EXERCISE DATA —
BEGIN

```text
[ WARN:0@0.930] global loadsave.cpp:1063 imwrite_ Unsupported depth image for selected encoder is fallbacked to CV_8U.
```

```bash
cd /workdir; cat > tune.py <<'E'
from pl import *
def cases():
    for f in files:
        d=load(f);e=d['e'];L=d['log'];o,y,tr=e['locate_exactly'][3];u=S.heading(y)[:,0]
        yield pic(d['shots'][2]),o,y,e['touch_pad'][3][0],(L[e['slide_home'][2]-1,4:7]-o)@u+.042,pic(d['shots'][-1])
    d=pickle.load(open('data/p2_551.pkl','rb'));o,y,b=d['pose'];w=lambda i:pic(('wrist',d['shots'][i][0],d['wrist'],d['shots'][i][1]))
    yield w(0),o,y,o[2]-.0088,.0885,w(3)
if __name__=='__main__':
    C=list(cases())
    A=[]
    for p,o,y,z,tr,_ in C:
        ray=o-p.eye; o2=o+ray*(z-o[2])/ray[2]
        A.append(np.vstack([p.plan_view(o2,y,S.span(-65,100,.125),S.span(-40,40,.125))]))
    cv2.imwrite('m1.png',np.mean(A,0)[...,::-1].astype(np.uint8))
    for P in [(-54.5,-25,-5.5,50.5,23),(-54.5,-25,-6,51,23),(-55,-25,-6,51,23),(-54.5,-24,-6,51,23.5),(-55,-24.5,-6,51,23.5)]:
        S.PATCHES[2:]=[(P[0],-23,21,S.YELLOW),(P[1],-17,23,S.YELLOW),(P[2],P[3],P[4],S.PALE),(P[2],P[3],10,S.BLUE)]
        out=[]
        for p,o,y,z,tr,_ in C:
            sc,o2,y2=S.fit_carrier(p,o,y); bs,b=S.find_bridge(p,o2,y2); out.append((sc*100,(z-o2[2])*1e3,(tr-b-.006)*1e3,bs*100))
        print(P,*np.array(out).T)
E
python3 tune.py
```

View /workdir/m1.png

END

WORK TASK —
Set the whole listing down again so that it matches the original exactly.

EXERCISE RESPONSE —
```text
[ WARN:0@0.930] global loadsave.cpp:1063 imwrite_ Unsupported depth image for selected encoder is fallbacked to CV_8U.
```

```bash
cd /workdir; cat > tune.py <<'E'
from pl import *
def cases():
    for f in files:
        d=load(f);e=d['e'];L=d['log'];o,y,tr=e['locate_exactly'][3];u=S.heading(y)[:,0]
        yield pic(d['shots'][2]),o,y,e['touch_pad'][3][0],(L[e['slide_home'][2]-1,4:7]-o)@u+.042,pic(d['shots'][-1])
    d=pickle.load(open('data/p2_551.pkl','rb'));o,y,b=d['pose'];w=lambda i:pic(('wrist',d['shots'][i][0],d['wrist'],d['shots'][i][1]))
    yield w(0),o,y,o[2]-.0088,.0885,w(3)
if __name__=='__main__':
    C=list(cases())
    A=[]
    for p,o,y,z,tr,_ in C:
        ray=o-p.eye; o2=o+ray*(z-o[2])/ray[2]
        A.append(np.vstack([p.plan_view(o2,y,S.span(-65,100,.125),S.span(-40,40,.125))]))
    cv2.imwrite('m1.png',np.mean(A,0)[...,::-1].astype(np.uint8))
    for P in [(-54.5,-25,-5.5,50.5,23),(-54.5,-25,-6,51,23),(-55,-25,-6,51,23),(-54.5,-24,-6,51,23.5),(-55,-24.5,-6,51,23.5)]:
        S.PATCHES[2:]=[(P[0],-23,21,S.YELLOW),(P[1],-17,23,S.YELLOW),(P[2],P[3],P[4],S.PALE),(P[2],P[3],10,S.BLUE)]
        out=[]
        for p,o,y,z,tr,_ in C:
            sc,o2,y2=S.fit_carrier(p,o,y); bs,b=S.find_bridge(p,o2,y2); out.append((sc*100,(z-o2[2])*1e3,(tr-b-.006)*1e3,bs*100))
        print(P,*np.array(out).T)
E
python3 tune.py
```

View /workdir/m1.png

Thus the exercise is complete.